Pip nodded and gave me a rueful grin. “Yeah, he’s always after me to pursue something, too.”

“So…?”

“So, what?” He looked at me blankly.

“What are you pursuing?”

He looked a little sheepish. “Promise you won’t laugh?”

I crossed my heart, leaving wet, soapy smears on my shipsuit.

He glanced over his shoulder before lowering his voice to a whisper. “Trade.”

“What’s that mean? You’re going for cargo master?”

“Shh, keep it down. No, I’m running some smaller deals of my own.”

“You’re what?”

He looked over his shoulder at the door before continuing. “I’m picking up goods in one port and selling them at the next. Private cargo. Everybody’s allowed to do it. It’s in The Handbook, section fourteen. So long as you stay within your mass quota and don’t break any Confederation regulations, you can bring almost anything you want aboard including trade goods.”

I looked at him, dumbfounded.

“It’s true. You can look it up.”

“I believe you. It just never occurred to me.”

He grinned. “Almost everybody does it to some degree. I’m just a little more serious about it than most.”

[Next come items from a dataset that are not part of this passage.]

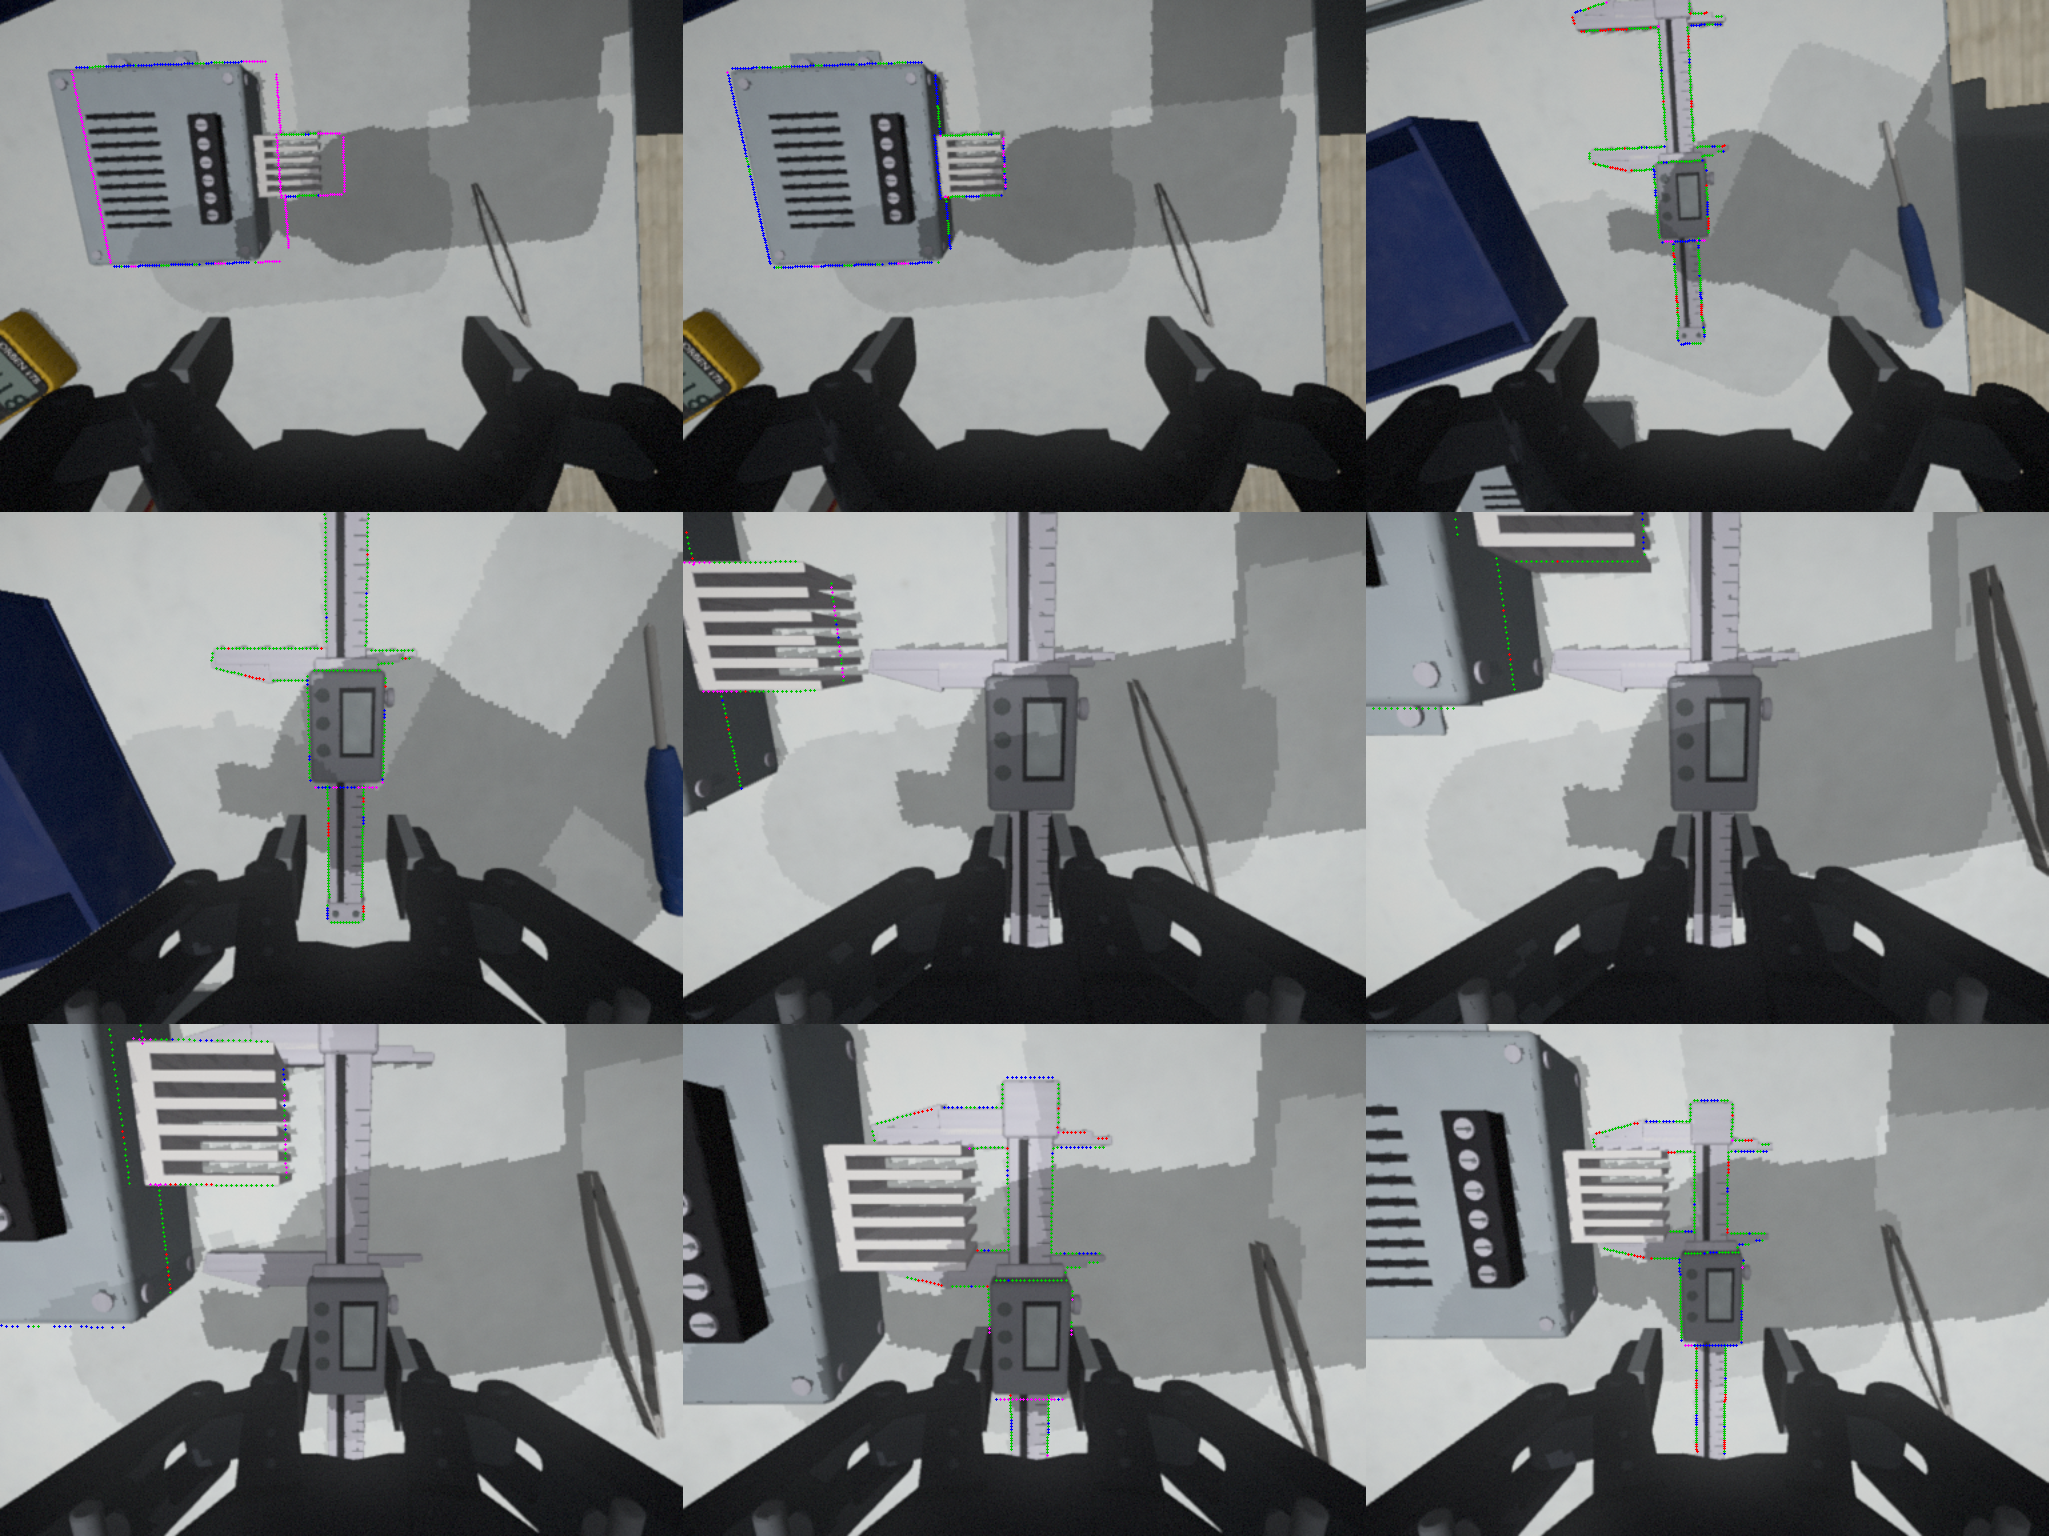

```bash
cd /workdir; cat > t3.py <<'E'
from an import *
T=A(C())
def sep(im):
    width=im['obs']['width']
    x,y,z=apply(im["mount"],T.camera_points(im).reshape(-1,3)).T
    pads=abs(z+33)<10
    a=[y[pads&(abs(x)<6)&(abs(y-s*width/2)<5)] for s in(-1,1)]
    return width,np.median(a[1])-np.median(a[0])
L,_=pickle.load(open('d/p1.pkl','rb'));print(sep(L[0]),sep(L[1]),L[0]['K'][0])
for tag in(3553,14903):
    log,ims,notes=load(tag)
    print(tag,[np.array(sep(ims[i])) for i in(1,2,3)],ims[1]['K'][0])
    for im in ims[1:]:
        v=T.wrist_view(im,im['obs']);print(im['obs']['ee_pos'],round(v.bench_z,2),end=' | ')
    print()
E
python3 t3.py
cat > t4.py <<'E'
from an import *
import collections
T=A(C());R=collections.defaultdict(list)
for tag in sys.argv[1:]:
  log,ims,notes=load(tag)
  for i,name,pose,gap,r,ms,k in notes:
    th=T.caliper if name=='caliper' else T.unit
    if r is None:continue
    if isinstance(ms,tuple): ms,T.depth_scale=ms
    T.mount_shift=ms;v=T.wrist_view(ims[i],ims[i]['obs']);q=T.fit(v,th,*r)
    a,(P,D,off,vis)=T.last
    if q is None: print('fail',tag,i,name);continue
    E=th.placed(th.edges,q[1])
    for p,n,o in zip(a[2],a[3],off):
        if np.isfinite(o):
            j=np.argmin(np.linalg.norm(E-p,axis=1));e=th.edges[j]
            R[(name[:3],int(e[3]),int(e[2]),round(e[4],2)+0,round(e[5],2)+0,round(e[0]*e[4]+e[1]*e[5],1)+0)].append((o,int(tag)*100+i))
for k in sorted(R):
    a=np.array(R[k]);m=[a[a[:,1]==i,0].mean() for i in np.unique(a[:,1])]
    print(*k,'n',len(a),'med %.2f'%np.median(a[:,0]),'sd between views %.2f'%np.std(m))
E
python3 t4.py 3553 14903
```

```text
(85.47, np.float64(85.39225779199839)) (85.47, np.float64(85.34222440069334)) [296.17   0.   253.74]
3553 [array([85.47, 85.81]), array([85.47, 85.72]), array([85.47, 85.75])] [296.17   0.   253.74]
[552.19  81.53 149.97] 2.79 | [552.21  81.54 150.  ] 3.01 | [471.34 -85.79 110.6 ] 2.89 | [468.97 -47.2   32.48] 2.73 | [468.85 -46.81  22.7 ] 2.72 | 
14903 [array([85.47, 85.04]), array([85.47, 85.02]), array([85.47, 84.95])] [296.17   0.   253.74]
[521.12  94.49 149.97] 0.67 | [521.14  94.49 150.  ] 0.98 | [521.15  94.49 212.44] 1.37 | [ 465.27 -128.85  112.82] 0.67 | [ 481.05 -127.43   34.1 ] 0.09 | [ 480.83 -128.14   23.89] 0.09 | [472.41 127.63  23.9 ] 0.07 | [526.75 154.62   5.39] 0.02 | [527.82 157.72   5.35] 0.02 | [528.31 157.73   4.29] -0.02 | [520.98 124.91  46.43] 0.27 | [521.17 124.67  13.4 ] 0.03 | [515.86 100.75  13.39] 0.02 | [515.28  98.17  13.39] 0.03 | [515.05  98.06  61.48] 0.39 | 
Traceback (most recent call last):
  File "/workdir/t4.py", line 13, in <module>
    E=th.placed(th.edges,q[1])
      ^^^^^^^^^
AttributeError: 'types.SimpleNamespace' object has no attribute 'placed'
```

“Then why the big secret?” He had me glancing over my shoulder as well.

He looked at me exasperated. “What do you think got me off on the wrong foot on the Duchamp?”

I shrugged. “I figured it was the scrubber incident.”

He shook his head. “No, that was just the set up. When they found out I was serious about private trading, they started making fun of me. They teased me because I kept bragging about making a killing with private trade with just a quarter share’s mass allotment. I think they figured if I was too green to know about pull out I must be clueless about trade as well. It didn’t take long before I was a laughing stock.” He stowed a tray under the counter. “The more I tried to explain, the worse it got.”

I stacked the last pot in the drying rack and rinsed out the deep sink. “Yeah, I guess I can see that.”

Pip looked miserable. “It made my life difficult. Somebody was always ragging on me about what I had for trade goods and laughing at the things I brought aboard.” He sighed and looked a bit sheepish. “It sounds pretty petty now, but it was miserable to live through.”